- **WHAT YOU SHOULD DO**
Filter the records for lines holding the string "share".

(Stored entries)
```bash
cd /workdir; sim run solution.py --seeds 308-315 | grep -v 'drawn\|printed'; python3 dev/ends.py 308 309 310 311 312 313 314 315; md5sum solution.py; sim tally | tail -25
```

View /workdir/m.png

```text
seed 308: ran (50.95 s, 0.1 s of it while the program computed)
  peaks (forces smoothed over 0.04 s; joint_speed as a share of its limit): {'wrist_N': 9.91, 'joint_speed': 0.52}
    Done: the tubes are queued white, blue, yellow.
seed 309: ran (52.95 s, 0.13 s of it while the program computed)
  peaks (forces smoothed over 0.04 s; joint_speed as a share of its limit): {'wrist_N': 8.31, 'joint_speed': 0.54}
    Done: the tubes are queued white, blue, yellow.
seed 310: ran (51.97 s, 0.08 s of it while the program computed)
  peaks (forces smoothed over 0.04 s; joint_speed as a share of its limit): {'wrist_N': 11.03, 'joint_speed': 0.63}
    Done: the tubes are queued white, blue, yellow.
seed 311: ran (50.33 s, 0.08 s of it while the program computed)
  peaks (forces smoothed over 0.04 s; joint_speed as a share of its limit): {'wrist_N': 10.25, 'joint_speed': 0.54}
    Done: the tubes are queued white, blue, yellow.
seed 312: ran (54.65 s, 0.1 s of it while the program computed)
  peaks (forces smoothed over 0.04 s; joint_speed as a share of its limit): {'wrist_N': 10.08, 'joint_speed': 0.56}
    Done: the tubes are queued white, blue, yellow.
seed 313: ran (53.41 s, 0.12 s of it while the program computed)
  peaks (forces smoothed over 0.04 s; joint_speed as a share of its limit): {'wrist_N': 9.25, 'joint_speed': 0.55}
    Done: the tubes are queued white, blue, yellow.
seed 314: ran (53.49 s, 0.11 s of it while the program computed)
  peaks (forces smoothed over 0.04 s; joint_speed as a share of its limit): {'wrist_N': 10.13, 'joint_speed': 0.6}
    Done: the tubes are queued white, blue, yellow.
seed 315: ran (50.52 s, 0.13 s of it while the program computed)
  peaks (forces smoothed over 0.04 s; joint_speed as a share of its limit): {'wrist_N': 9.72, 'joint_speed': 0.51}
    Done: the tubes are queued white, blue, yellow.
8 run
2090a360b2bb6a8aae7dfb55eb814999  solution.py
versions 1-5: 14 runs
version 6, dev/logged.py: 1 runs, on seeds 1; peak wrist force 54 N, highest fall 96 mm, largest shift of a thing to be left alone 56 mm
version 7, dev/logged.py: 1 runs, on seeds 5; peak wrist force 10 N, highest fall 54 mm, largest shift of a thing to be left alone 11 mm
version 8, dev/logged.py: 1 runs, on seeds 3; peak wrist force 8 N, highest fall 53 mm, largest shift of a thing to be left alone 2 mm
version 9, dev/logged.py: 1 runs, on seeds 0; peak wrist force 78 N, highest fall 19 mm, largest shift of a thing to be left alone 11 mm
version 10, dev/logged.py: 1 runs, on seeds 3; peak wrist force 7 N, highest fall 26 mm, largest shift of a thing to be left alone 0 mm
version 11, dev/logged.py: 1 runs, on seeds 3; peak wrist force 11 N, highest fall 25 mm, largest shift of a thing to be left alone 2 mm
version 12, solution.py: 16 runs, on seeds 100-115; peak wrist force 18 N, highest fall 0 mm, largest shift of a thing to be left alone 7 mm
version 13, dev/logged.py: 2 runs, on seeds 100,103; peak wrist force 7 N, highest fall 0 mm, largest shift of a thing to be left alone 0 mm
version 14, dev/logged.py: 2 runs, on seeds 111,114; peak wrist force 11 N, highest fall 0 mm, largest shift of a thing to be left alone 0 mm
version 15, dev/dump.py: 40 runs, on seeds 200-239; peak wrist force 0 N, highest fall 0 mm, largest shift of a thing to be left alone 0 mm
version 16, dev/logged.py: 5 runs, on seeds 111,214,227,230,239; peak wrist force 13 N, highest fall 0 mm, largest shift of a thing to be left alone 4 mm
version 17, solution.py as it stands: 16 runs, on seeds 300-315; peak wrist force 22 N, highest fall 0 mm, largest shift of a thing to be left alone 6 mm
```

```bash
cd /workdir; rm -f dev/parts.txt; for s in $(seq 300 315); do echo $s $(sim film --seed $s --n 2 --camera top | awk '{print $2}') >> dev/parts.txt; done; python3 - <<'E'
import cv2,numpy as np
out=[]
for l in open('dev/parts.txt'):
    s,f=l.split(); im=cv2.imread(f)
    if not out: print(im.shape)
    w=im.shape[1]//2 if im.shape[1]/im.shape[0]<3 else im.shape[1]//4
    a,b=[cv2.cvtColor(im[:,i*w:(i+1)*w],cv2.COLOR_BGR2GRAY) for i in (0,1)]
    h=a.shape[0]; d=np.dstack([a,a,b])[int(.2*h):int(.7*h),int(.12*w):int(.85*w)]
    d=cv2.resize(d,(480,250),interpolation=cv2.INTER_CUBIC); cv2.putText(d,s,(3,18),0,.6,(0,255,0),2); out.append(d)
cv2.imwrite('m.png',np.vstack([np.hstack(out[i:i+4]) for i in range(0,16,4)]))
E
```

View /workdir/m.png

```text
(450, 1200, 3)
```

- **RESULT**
  peaks (forces smoothed over 0.04 s; joint_speed as a share of its limit): {'wrist_N': 9.91, 'joint_speed': 0.52}
  peaks (forces smoothed over 0.04 s; joint_speed as a share of its limit): {'wrist_N': 8.31, 'joint_speed': 0.54}
  peaks (forces smoothed over 0.04 s; joint_speed as a share of its limit): {'wrist_N': 11.03, 'joint_speed': 0.63}
  peaks (forces smoothed over 0.04 s; joint_speed as a share of its limit): {'wrist_N': 10.25, 'joint_speed': 0.54}
  peaks (forces smoothed over 0.04 s; joint_speed as a share of its limit): {'wrist_N': 10.08, 'joint_speed': 0.56}
  peaks (forces smoothed over 0.04 s; joint_speed as a share of its limit): {'wrist_N': 9.25, 'joint_speed': 0.55}
  peaks (forces smoothed over 0.04 s; joint_speed as a share of its limit): {'wrist_N': 10.13, 'joint_speed': 0.6}
  peaks (forces smoothed over 0.04 s; joint_speed as a share of its limit): {'wrist_N': 9.72, 'joint_speed': 0.51}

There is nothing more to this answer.